A key objective when designing layouts for deep gold mines is to minimise “excessive” stress concentrations. This is currently achieved by elastic numerical modelling of the layouts and using historic design criteria such as average pillar stress and energy release rate. These two criteria are imperfect as they do not consider the extensive stressrelated fracturing of the rock mass that is ubiquitous in the deep gold mines. Other forms of inelastic behaviour, such as total closure, cannot adequately be considered when using these criteria. As many of the older mines exploit remnants, the question should be asked to what extent these criteria are valid in older mines and remnant areas, and if they are not, what alternative method should be used to estimate the stress distribution and associated hazard. A very important component of the planned work is the development of enhanced design criteria and appropriate numerical tools that can be used to assist with the layout design of these deep gold mines.
The following publications emanated from the work conducted in this Research Chair:
• Jooste, Y & Malan, DF. 2020. The need for improved layout design criteria for deep tabular stopes.

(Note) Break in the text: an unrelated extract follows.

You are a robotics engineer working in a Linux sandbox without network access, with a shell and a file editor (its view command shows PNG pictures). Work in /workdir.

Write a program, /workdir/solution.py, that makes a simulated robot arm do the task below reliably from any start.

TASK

Journal of the South
African Institute of Mining and Metallurgy, 120(1): 23–32. • Couto, PM & Malan, DF. 2020. Production rates versus seismic response in deep-level mining (accepted for the proposed International Society for Rock Mechanics (ISRM) International Symposium, Eurock 2020 – Hard Rock Engineering, which was to be held in Trondheim, Norway, in October 2020 (but cancelled due to the COVID-19 pandemic)
The following progress reports were also published during the period under review:
• Automated determination of remnant and crush pillar extraction sequence (20 February 2020) • Test of a proposed numerical model for pillar edge spalling (18 May 2020) • Effect of interface slip and pillar modulus on pillar loading stress distribution (18 July 2020) • Use of stored kernel tables for the efficient solution of tabular mining problems (24 August 2020) • Total closure and back-area stress (9 October 2020)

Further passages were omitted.